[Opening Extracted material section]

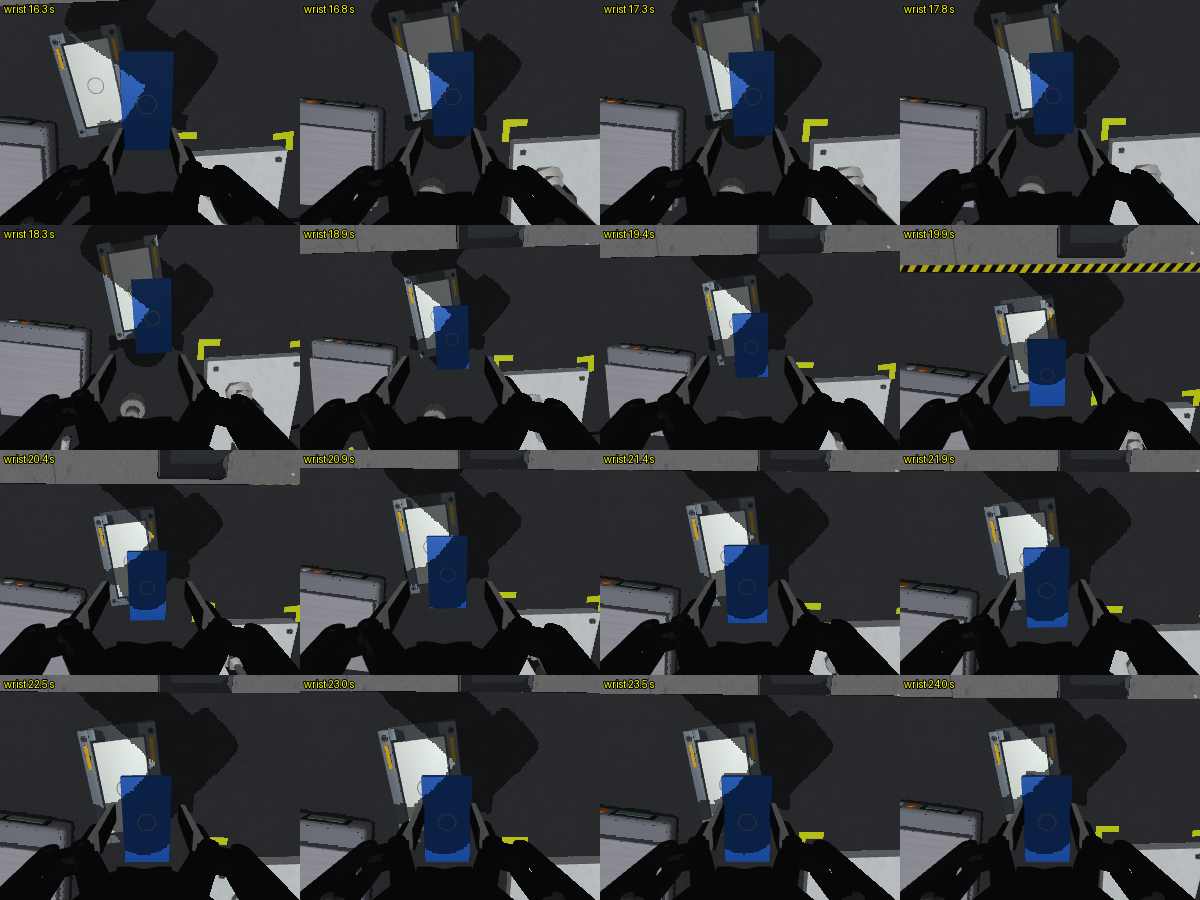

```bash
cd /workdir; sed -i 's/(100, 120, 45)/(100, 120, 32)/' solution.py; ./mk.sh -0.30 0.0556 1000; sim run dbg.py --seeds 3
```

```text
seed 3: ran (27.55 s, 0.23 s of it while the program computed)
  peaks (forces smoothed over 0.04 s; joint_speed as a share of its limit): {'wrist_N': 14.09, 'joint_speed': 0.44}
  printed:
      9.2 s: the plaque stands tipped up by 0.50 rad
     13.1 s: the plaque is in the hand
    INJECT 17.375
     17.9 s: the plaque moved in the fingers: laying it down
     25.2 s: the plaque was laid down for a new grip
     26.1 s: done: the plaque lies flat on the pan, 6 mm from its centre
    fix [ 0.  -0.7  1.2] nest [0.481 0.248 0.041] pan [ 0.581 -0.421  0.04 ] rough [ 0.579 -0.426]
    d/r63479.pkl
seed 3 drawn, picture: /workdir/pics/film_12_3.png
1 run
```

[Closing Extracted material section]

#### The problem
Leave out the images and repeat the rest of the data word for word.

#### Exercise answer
```bash
cd /workdir; sed -i 's/(100, 120, 45)/(100, 120, 32)/' solution.py; ./mk.sh -0.30 0.0556 1000; sim run dbg.py --seeds 3
```

```text
seed 3: ran (27.55 s, 0.23 s of it while the program computed)
  peaks (forces smoothed over 0.04 s; joint_speed as a share of its limit): {'wrist_N': 14.09, 'joint_speed': 0.44}
  printed:
      9.2 s: the plaque stands tipped up by 0.50 rad
     13.1 s: the plaque is in the hand
    INJECT 17.375
     17.9 s: the plaque moved in the fingers: laying it down
     25.2 s: the plaque was laid down for a new grip
     26.1 s: done: the plaque lies flat on the pan, 6 mm from its centre
    fix [ 0.  -0.7  1.2] nest [0.481 0.248 0.041] pan [ 0.581 -0.421  0.04 ] rough [ 0.579 -0.426]
    d/r63479.pkl
seed 3 drawn, picture: /workdir/pics/film_12_3.png
1 run
```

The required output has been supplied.